I didn't say it's impossible. I just said that it doesn't work with summoning, so you'll have to shell out for planar binding or find a suitable creature to control the normal way.Right. But summoning something for long enough to hit the tarrasque with repeated Dominates so you can command your minion to encourage the tarrasque to lower its defenses "so he can help you" isn't out of the realm of possibility. The tarrasque is sentient, though only barely, but it has no way to determine that you're not actually healing the ability damage your party mates inflicted on it, or whatever.

Krios
2015-10-05, 08:47 PM
Enchantment is situational.

But it's not situational because the DM might throw monsters that are immune at the party. If a single monster shows up that isn't immune, you've just doubled your combat effectiveness for this level and increased it substantially for the next couple of levels. And for most of the game, less than half of monsters are immune. Obviously, it's possible that you'll have to play an undead or robot apocalypse game, but those games are atypical and should not be taken seriously as arguments that a school is generally weak.

Enchantment is situational because the things that make it powerful are absurd. You do have the ability to turn people to your side, but it's both overpowered (you double your power every encounter) and abusive (you're cycling charm spells into diplomacy, which is likely to get banned on both ends). So the DM has a reasonably high chance to reasonably declare that things simply don't work that way and bar your attempts to get the real ultimate power to which you are entitled.

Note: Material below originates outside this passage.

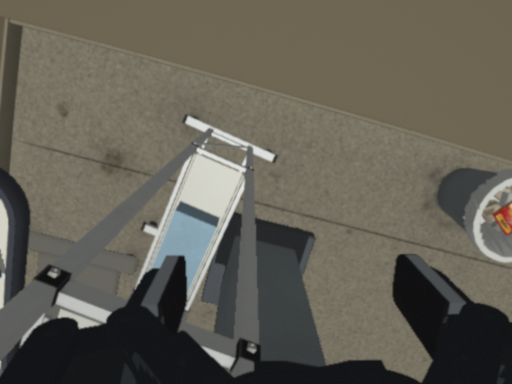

And if you can't do that, Enchantment is kind of meh. There are a couple of killer app spells like ray of idiocy (which kills all animals forever), but they are often sort of redundant (for example, phantom steed and a bow also kills all animals forever). It's similar to Illusion in that sense. There's a lot of power potential, but the DM is able to cap your power substantially without being particularly draconian. The difference is that actually getting to use Enchantment is much better (because holy crap everything is your minion), but getting nerfed on Illusion is much better (did someone say shadow conjuration?).

eggynack
2015-10-05, 09:30 PM
While less than half of monsters may be immune to enchantment spells, far greater than half of enemies are immune to dominate person, and dominate person is what you're going to be running as your source of enchantment minionmancy for the vast majority of the game. It doesn't really matter whether giants are explicitly immune to your whole class of spells or not when you just can't target them. If you're just charming instead, then now we're less doubling combat effectiveness and more making a friend that will aid you in a limited set of ways.

Moreover, if you're trying to pick up minions, then enchantment isn't exactly unique for that sort of utility, and other methods of getting them are more reliable. Sure, dominating may be technically broader in scope than planar binding, but planar binding gives you the exact sort of creature you're seeking without much room for outside intervention. The end result is that, while these spells provide unique utility of some scale, I don't think they're oppressively potent relative to other options with a neutral DM.

Solaris
2015-10-05, 10:17 PM
Mirror Image and Bladeweave are great combat buffs. Daze is one of the best debuff conditions to inflict. The benefits of Greater Invisibility in combat are obvious, and Sirine's Grace is very solid. I recommend you dip one level of a Sneak Attack-granting class and take Craven, since you have many ways of ensuring a Sneak Attack and extra damage is nice.

I've always been fond of doing this with rogue as the character's 1st level. It nets a pile of skill points, most of which are useful for an enchanter-type character.
Swiftblade and/or Unseen Seer might have some place in the build, too, depending on which way it goes from there.